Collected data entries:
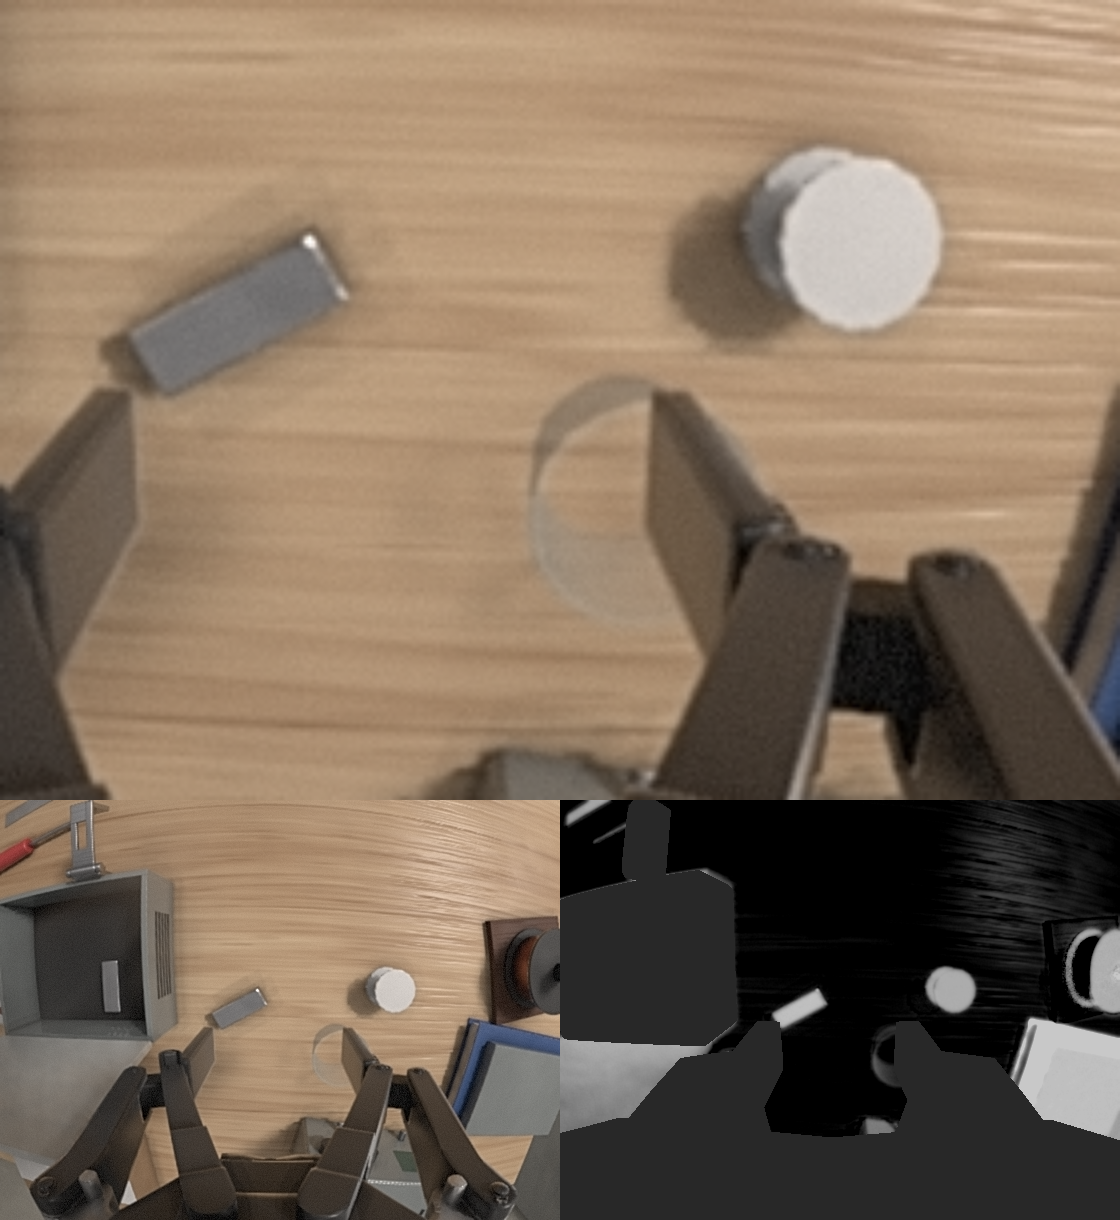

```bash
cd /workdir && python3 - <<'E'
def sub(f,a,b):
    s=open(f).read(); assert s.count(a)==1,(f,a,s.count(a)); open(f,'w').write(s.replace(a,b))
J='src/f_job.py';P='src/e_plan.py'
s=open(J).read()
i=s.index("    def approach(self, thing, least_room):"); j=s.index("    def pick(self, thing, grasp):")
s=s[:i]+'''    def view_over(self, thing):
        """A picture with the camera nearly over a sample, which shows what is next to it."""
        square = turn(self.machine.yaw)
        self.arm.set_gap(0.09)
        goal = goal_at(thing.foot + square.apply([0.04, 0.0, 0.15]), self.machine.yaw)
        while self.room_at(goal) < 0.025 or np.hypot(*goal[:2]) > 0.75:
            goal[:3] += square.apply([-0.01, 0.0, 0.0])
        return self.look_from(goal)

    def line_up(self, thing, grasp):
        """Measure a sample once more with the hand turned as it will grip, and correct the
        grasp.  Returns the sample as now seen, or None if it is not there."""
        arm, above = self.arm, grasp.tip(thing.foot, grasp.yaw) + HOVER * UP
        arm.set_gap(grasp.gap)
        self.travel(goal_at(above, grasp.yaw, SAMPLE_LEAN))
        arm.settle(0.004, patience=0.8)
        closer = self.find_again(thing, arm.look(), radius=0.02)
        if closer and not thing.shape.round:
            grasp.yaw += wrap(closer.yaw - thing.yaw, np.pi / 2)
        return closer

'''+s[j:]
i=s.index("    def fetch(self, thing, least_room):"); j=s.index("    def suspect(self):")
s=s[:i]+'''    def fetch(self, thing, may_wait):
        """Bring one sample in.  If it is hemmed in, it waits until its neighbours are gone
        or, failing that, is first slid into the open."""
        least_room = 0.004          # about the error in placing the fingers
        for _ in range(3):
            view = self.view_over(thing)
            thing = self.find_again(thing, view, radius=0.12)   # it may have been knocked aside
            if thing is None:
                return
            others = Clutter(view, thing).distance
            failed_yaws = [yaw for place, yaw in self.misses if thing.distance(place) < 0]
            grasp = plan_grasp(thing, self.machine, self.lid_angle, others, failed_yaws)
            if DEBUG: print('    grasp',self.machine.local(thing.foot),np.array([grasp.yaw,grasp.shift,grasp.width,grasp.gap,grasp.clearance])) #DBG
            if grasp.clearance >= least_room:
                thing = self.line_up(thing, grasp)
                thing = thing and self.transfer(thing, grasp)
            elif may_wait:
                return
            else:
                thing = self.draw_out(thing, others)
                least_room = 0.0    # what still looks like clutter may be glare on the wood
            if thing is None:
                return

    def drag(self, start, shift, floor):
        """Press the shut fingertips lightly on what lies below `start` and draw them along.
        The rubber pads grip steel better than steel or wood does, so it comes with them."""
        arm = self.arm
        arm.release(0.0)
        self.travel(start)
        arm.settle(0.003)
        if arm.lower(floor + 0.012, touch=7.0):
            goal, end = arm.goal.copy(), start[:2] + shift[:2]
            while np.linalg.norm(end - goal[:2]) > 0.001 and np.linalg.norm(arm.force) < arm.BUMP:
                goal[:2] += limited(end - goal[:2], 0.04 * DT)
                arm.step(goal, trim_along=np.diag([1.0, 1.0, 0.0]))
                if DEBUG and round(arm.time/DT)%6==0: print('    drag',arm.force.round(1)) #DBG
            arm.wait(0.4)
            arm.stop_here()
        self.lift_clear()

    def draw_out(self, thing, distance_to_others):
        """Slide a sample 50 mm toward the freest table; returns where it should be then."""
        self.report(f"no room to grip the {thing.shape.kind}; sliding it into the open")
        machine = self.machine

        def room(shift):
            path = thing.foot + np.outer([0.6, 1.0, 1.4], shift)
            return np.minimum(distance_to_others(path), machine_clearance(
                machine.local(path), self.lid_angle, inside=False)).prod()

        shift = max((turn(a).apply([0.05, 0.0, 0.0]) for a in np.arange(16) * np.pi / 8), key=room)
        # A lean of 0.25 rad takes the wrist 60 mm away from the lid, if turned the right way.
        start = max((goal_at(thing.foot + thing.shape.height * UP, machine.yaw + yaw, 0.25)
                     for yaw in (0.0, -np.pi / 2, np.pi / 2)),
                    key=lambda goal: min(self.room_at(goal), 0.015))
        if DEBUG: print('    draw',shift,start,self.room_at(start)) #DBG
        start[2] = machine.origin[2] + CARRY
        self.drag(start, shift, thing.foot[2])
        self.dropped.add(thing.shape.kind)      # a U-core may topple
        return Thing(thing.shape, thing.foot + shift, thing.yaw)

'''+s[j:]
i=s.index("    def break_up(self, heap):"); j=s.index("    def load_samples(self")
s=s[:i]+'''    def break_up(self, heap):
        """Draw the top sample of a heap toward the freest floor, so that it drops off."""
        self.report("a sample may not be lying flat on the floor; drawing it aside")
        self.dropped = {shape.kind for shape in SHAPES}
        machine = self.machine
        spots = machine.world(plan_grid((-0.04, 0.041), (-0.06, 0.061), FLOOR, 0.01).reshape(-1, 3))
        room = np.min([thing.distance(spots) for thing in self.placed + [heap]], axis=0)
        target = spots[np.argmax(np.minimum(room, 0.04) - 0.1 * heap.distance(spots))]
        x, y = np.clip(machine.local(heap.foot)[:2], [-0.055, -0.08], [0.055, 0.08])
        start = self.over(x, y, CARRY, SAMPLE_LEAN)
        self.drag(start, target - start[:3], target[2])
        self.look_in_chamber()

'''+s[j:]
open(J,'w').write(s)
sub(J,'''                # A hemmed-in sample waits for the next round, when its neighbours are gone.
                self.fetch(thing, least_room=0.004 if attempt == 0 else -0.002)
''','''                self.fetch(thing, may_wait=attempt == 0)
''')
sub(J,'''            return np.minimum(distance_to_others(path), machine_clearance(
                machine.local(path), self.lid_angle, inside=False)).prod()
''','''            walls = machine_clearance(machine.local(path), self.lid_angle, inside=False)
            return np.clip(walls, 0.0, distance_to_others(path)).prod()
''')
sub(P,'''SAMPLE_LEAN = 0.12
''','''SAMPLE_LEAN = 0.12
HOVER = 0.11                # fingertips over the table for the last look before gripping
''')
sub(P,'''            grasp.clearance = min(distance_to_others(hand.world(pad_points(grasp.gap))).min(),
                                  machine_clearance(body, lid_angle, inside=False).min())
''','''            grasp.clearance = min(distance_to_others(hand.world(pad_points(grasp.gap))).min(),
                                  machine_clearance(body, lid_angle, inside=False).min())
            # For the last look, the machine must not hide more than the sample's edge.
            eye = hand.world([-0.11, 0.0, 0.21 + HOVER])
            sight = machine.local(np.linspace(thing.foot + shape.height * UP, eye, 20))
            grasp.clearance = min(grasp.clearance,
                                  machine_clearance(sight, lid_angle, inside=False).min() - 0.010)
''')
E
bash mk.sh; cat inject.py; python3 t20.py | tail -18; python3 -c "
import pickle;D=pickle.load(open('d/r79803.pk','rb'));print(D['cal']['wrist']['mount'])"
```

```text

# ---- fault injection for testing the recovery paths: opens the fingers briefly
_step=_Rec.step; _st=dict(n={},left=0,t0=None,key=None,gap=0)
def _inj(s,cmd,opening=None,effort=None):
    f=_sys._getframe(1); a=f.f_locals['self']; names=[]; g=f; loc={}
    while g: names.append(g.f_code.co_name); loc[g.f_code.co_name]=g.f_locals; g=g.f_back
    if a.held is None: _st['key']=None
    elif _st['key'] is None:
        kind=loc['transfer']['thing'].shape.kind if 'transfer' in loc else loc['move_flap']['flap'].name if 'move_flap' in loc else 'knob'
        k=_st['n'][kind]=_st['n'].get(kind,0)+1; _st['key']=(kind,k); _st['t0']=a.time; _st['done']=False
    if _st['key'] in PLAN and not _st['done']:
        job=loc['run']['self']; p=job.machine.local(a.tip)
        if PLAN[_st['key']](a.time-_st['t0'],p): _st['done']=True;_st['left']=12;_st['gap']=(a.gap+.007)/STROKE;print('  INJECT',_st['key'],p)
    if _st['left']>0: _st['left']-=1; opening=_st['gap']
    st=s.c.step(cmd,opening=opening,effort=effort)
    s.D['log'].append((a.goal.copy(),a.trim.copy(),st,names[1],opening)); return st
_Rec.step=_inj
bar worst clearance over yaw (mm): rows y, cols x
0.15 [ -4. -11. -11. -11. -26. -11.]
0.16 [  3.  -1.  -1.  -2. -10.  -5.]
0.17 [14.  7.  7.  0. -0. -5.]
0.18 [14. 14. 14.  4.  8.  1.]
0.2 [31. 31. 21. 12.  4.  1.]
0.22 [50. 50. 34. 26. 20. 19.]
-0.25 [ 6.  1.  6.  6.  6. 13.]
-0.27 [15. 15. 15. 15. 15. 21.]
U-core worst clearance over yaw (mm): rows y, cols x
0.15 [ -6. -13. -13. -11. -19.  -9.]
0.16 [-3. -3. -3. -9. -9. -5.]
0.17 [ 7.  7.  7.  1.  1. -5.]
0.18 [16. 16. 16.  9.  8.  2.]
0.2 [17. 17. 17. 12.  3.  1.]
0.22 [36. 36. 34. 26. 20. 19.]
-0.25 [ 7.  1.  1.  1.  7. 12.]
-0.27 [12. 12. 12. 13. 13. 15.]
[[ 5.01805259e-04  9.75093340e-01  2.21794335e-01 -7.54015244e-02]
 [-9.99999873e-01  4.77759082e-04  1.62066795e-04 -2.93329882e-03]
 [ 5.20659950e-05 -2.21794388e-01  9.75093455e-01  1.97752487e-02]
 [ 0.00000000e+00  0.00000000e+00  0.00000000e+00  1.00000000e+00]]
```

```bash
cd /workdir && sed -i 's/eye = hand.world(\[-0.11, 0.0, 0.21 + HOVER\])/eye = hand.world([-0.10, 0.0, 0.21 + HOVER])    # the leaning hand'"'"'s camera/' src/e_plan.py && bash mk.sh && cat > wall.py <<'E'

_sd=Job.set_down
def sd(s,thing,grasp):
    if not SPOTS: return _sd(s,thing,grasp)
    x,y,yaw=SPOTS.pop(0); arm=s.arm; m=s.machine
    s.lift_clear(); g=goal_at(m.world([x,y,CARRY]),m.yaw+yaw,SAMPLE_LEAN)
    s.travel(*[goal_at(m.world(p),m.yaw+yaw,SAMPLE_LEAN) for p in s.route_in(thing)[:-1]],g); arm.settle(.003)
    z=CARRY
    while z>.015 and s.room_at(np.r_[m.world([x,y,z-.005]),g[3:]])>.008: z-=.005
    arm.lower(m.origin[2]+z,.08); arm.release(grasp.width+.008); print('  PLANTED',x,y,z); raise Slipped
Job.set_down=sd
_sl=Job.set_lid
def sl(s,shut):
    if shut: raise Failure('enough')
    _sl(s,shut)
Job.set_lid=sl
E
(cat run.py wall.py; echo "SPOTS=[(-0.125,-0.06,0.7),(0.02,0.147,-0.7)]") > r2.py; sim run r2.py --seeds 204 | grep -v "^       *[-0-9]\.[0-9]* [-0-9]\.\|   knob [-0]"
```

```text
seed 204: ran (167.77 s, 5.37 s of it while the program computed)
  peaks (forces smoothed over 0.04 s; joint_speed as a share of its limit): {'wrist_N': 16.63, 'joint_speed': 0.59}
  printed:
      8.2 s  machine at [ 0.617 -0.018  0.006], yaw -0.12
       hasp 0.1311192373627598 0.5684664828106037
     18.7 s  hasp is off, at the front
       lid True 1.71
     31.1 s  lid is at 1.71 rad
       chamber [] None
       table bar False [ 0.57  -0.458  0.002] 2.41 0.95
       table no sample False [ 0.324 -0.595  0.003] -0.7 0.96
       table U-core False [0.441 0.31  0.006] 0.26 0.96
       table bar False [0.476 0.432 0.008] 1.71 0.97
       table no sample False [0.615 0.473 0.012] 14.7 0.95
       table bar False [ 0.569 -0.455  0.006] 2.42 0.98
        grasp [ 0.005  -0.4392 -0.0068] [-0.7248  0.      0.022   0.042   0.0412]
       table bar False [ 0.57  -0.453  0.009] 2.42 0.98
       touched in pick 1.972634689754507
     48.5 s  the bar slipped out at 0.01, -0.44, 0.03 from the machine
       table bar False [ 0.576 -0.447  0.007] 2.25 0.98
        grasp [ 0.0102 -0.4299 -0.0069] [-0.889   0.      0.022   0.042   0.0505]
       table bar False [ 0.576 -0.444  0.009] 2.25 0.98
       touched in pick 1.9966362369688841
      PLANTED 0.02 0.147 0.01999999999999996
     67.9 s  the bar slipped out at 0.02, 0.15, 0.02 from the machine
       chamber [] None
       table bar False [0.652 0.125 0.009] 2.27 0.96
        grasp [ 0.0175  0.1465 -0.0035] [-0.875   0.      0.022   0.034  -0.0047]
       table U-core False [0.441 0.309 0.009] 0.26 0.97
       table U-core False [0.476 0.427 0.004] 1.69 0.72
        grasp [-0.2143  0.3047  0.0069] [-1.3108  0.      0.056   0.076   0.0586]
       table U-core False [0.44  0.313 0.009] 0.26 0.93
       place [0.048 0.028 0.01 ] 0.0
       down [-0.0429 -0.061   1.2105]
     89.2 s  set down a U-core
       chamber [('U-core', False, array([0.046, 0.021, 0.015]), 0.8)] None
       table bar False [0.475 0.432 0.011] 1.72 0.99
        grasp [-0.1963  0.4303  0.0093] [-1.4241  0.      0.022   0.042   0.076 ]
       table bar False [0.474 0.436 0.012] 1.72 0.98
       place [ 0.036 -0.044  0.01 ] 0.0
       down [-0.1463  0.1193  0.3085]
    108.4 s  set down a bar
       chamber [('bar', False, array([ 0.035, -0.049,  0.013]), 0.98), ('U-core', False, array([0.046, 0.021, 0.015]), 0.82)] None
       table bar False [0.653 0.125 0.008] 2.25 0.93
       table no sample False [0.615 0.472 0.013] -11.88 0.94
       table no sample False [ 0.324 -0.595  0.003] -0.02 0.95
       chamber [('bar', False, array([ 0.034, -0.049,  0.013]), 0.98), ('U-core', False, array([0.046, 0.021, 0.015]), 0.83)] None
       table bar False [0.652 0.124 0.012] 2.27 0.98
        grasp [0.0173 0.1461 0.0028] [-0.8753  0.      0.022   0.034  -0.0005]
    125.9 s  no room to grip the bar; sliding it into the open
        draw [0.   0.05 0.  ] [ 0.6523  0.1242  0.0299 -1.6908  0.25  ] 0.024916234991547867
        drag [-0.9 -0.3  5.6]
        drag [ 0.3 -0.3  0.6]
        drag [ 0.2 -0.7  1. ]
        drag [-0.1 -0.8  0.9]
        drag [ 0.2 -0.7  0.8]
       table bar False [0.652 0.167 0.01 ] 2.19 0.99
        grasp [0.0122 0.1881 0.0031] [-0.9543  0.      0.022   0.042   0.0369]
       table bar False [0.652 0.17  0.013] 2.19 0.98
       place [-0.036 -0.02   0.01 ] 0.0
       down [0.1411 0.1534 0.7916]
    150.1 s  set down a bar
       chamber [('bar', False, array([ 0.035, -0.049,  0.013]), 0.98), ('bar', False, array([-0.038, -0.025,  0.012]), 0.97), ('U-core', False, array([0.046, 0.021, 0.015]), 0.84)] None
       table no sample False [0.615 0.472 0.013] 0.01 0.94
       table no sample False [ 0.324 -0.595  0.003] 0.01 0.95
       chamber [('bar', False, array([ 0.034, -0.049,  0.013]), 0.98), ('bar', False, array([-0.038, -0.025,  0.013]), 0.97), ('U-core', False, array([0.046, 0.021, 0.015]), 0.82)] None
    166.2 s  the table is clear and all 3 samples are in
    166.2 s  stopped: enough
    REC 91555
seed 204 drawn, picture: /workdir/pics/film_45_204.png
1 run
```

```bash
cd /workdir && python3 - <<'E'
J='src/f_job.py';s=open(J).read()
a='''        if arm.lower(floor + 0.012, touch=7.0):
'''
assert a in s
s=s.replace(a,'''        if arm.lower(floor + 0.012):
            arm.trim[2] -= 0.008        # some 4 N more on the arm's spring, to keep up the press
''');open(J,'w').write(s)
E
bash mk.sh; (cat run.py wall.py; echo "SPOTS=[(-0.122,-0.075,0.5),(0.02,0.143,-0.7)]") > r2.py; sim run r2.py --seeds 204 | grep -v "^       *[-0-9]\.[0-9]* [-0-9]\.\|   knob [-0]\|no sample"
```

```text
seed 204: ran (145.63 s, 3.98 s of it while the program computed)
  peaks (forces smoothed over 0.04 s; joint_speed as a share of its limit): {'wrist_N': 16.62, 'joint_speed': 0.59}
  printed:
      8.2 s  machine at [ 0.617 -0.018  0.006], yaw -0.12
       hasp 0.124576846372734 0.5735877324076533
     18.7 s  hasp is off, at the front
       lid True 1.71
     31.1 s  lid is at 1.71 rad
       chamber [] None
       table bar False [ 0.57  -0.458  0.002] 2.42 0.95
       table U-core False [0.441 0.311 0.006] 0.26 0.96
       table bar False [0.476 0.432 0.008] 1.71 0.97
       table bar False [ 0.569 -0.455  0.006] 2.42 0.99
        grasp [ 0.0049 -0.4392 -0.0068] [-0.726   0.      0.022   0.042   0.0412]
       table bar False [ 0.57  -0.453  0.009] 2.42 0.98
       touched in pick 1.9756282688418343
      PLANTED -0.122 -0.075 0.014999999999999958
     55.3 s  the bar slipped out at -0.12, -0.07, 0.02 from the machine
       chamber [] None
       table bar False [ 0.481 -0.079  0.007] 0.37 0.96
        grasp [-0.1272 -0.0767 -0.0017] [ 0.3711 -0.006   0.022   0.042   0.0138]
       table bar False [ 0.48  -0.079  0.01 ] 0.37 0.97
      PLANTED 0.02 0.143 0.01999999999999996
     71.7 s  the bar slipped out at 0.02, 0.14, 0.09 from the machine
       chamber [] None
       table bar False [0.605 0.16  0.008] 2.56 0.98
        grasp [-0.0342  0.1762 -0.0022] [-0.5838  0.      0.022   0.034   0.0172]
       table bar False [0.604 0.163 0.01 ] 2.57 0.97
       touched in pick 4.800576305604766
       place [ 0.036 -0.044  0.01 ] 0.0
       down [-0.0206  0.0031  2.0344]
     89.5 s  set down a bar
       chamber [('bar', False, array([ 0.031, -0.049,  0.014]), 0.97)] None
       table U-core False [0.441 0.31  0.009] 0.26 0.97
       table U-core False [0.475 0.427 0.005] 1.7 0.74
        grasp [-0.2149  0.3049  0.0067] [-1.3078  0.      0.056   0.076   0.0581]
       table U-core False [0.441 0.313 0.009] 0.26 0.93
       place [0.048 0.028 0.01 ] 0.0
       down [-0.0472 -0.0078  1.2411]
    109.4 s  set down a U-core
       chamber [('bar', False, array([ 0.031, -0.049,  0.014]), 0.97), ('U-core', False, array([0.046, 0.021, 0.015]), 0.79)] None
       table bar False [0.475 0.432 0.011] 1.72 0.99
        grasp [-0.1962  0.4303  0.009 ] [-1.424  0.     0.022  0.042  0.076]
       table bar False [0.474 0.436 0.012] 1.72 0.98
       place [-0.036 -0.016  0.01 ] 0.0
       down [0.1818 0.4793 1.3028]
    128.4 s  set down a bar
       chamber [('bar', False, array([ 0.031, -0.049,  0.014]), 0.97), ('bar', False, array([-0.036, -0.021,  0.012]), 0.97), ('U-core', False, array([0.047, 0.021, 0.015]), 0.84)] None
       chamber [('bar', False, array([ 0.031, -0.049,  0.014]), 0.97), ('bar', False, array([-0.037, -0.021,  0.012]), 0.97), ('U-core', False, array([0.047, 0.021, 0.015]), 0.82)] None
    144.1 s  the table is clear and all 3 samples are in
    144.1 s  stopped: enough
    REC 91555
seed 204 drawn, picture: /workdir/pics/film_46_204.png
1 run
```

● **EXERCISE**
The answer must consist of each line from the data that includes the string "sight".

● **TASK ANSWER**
            sight = machine.local(np.linspace(thing.foot + shape.height * UP, eye, 20))
                                  machine_clearance(sight, lid_angle, inside=False).min() - 0.010)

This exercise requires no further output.